We are investigating the neural basis of innate fear behavior. As a innate fear stimulus, we use the odor (urine sample) of carnivores. We are convinced that these stimuli really innately induce fear because the animals (rats, mice) never had same experience with it (in contrast to the absense of thigmotactic cues, bright light, etc., which is also often used). In our experiments, we very often find individual animals having no innate fear response. This can be by chance but could also be due to a genetic mutation/variation. We never investigated this. However, Rainer Landgraf (MPI Psychiatry, Munich), as well as others, selectively bred animals which are extremely low or high fearful in his fear test. His group already identified several genes leading to no/low or high fear/anxiety.

Look, Bradley, newborns and adults have startle reflex, i.e. they tremble when they perceive an intensive stimulus. So, a person deaf from her birth will never fear intensive sounds.
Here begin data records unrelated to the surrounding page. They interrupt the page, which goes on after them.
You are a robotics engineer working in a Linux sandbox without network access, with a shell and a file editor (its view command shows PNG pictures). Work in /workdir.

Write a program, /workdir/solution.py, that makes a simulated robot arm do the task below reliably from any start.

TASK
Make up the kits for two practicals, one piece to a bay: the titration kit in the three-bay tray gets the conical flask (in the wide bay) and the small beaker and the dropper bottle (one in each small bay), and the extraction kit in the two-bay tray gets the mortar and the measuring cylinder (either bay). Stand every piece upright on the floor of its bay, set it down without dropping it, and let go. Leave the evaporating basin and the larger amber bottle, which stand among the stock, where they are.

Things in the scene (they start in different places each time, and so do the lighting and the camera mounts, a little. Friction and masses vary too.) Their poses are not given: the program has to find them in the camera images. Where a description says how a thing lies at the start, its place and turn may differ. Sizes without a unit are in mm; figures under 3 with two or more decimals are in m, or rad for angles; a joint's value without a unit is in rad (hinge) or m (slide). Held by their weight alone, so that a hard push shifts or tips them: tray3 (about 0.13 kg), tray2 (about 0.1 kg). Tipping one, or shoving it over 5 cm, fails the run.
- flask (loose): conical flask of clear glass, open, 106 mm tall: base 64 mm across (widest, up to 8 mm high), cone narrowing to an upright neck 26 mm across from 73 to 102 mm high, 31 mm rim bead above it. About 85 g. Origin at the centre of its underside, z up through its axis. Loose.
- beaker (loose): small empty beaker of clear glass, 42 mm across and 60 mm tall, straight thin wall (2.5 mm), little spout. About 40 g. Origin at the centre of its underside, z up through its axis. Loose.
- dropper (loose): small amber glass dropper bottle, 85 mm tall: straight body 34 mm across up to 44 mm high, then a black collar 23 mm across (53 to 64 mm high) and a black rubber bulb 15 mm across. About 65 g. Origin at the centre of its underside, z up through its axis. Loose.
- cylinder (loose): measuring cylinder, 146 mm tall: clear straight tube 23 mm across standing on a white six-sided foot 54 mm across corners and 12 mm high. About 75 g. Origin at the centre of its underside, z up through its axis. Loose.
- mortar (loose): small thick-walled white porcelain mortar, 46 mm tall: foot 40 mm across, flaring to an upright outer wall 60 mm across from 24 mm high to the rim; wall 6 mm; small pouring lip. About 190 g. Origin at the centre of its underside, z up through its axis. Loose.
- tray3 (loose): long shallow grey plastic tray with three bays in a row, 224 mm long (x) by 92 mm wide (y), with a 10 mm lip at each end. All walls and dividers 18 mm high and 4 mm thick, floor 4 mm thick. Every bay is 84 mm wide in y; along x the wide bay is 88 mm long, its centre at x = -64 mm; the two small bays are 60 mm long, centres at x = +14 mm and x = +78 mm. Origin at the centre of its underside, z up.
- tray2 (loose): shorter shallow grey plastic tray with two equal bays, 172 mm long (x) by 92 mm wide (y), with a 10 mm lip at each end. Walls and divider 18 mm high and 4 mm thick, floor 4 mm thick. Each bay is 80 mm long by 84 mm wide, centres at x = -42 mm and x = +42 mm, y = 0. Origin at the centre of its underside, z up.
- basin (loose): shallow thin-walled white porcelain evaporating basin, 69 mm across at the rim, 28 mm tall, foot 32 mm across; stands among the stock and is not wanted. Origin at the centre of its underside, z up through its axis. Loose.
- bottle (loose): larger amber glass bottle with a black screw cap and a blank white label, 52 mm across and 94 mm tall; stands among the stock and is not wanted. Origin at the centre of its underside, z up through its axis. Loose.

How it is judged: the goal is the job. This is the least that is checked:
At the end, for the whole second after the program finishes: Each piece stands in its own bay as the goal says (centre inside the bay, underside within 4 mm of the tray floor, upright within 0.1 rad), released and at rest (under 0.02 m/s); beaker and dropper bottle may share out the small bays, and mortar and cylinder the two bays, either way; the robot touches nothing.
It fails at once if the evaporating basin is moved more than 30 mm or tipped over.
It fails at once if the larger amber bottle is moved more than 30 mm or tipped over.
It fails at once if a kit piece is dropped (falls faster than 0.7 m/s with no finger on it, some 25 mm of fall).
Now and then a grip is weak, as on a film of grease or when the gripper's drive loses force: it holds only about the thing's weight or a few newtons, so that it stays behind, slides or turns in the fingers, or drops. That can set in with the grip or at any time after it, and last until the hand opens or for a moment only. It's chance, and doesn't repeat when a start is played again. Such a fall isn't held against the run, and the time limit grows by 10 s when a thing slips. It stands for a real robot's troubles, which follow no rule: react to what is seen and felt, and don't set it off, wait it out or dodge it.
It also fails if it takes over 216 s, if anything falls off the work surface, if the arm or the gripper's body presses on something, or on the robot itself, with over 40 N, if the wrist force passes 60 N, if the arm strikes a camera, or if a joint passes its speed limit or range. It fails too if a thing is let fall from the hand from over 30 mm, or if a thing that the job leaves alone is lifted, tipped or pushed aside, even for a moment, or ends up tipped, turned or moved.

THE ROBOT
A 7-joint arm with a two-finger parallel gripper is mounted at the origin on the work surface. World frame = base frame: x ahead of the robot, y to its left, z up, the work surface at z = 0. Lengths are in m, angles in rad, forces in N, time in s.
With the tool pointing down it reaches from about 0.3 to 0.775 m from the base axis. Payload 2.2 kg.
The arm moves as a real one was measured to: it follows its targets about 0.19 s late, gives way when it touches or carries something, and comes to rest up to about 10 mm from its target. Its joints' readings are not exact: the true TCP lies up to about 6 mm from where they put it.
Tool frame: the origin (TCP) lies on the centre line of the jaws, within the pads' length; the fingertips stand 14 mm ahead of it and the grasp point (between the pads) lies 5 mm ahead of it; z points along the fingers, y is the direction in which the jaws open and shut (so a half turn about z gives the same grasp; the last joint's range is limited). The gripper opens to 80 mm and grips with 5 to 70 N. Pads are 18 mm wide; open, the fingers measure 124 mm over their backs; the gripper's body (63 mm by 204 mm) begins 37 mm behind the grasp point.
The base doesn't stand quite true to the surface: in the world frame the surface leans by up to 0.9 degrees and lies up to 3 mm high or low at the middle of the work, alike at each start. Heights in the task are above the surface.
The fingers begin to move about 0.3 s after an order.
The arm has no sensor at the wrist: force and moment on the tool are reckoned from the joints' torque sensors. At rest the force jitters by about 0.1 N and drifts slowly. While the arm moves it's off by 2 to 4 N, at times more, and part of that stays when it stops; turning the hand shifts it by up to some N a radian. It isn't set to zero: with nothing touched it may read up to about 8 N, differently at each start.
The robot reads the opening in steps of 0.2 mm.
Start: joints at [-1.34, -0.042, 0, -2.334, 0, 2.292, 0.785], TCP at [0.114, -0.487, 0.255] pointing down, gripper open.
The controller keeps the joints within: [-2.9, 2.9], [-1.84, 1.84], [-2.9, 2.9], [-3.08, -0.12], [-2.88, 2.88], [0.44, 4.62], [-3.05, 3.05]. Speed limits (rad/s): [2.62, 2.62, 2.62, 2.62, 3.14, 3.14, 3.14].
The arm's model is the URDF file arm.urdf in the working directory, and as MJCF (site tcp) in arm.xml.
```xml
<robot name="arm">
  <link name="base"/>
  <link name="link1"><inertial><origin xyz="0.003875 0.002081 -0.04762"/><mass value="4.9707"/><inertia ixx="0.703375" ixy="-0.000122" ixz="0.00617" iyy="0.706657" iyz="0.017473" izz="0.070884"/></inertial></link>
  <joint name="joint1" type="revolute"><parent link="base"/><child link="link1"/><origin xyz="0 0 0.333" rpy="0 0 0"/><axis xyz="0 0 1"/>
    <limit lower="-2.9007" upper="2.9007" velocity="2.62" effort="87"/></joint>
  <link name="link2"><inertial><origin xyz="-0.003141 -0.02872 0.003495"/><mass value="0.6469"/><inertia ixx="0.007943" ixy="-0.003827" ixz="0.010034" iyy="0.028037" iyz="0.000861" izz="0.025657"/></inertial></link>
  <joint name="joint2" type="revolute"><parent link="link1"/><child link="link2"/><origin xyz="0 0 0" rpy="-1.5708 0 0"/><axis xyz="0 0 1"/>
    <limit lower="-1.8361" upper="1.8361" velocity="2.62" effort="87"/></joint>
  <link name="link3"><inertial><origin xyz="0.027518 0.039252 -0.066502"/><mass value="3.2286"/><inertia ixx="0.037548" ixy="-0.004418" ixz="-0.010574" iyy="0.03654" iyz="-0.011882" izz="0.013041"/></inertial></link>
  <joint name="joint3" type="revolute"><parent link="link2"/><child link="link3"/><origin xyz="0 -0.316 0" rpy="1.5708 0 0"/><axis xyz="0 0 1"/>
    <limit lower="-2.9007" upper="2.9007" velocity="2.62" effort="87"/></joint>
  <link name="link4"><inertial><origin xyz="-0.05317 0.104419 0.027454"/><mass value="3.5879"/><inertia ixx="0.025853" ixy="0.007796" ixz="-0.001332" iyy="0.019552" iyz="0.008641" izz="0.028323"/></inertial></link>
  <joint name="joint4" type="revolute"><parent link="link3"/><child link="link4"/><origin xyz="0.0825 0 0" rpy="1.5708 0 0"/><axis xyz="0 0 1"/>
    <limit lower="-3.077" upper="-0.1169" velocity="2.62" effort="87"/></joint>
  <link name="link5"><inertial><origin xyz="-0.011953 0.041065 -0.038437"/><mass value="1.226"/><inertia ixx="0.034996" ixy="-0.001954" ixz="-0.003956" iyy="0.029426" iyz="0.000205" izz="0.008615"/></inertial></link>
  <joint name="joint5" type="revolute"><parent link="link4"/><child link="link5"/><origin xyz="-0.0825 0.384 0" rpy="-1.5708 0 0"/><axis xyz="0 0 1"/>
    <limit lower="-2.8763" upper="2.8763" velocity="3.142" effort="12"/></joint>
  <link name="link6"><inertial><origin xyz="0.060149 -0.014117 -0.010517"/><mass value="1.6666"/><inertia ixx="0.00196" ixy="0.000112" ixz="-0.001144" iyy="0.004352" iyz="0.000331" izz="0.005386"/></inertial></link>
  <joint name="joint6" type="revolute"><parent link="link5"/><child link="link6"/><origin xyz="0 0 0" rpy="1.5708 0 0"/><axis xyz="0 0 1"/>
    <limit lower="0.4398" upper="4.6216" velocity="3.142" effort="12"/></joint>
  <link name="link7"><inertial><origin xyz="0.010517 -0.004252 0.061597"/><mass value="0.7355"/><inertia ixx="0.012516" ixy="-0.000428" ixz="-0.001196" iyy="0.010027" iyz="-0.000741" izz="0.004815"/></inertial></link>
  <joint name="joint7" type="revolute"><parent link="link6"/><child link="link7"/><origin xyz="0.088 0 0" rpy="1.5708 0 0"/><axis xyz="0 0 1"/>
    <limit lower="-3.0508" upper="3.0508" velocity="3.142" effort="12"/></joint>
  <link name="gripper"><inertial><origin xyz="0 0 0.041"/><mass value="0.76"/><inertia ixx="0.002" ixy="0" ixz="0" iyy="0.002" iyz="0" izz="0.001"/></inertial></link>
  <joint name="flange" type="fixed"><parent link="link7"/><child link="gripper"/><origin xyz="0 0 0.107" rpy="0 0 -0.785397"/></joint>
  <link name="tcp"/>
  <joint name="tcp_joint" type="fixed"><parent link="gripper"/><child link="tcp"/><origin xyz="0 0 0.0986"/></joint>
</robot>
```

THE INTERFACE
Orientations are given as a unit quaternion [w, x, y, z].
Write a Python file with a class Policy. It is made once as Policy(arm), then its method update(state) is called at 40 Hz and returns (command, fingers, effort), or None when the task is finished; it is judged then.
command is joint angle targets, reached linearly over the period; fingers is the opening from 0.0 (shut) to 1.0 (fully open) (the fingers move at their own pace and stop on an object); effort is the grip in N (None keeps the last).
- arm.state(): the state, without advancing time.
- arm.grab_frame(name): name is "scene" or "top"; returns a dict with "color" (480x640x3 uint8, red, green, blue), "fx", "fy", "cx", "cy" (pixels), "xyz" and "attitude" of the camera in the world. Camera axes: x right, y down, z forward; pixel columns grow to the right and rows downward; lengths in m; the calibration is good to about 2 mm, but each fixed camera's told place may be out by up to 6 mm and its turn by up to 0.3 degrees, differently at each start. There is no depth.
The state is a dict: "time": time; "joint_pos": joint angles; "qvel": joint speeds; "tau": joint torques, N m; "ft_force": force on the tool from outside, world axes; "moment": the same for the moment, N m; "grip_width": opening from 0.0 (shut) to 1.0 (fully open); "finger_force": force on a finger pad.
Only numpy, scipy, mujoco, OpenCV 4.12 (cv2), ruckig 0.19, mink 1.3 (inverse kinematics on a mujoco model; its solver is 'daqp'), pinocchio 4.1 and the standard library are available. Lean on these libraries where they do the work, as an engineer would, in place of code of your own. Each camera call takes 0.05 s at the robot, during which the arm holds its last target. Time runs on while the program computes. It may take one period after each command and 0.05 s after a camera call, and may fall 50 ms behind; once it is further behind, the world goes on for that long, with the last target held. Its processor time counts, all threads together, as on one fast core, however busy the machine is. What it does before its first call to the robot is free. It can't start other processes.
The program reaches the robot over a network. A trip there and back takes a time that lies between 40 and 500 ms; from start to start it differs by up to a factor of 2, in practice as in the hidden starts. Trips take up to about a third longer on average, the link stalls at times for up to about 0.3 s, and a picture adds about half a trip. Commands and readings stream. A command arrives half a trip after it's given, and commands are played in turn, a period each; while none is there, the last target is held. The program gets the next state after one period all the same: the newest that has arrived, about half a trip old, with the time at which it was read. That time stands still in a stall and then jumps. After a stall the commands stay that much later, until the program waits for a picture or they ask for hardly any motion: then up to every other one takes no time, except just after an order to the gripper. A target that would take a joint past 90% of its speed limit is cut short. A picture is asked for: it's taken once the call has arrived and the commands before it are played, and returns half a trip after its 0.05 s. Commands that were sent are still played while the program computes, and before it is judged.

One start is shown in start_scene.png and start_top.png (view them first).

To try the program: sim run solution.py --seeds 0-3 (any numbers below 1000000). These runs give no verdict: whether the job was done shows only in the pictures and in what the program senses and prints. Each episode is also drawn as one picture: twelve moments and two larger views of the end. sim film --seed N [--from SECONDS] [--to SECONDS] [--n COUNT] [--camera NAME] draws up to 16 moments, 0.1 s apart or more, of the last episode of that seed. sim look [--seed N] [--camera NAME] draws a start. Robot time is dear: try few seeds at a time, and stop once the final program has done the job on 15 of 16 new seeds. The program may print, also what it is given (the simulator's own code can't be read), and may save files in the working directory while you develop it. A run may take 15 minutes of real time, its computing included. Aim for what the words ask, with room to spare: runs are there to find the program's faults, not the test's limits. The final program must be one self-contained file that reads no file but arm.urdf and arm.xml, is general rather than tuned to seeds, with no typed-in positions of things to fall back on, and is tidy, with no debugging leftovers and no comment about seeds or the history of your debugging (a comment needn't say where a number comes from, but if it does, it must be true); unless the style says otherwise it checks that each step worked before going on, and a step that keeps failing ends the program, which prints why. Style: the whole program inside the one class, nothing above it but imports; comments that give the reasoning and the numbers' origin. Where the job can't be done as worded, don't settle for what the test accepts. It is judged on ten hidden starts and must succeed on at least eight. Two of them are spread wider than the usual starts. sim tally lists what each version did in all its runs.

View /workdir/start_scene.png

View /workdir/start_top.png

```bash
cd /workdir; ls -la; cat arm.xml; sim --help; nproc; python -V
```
Richard G Coss did some interesting work on anti snake behavior in California ground squirrels. In looking at six genetically distinct subpopulations, some of which had lived in rattlesnake country for millennia, he found that even lab reared squirrels from snake country knew what to do when confronted with a snake, while naive squirrels who came from snake free areas were completely clueless and would have met with a bad end had the snakes not been suitably contained during the experimental exposures.

In snake country, the squirrels had to defend their nests. They would vocalize, flag their tails back and forth and kick sand at snakes. Naive squirrels would wander right up to a snake even after the snake has tried to strike. Squirrels that know snakes will recognize the threat, but if they do not know snakes, they do not know to be on guard. A relevant stimulus is necessary for this kind of study. Good luck! It is an interesting topic.

@ Elizabeth - Cool answer! Now, if they could only find the genes that distinguish those groups on the basis of their behavior ... or perhaps they have?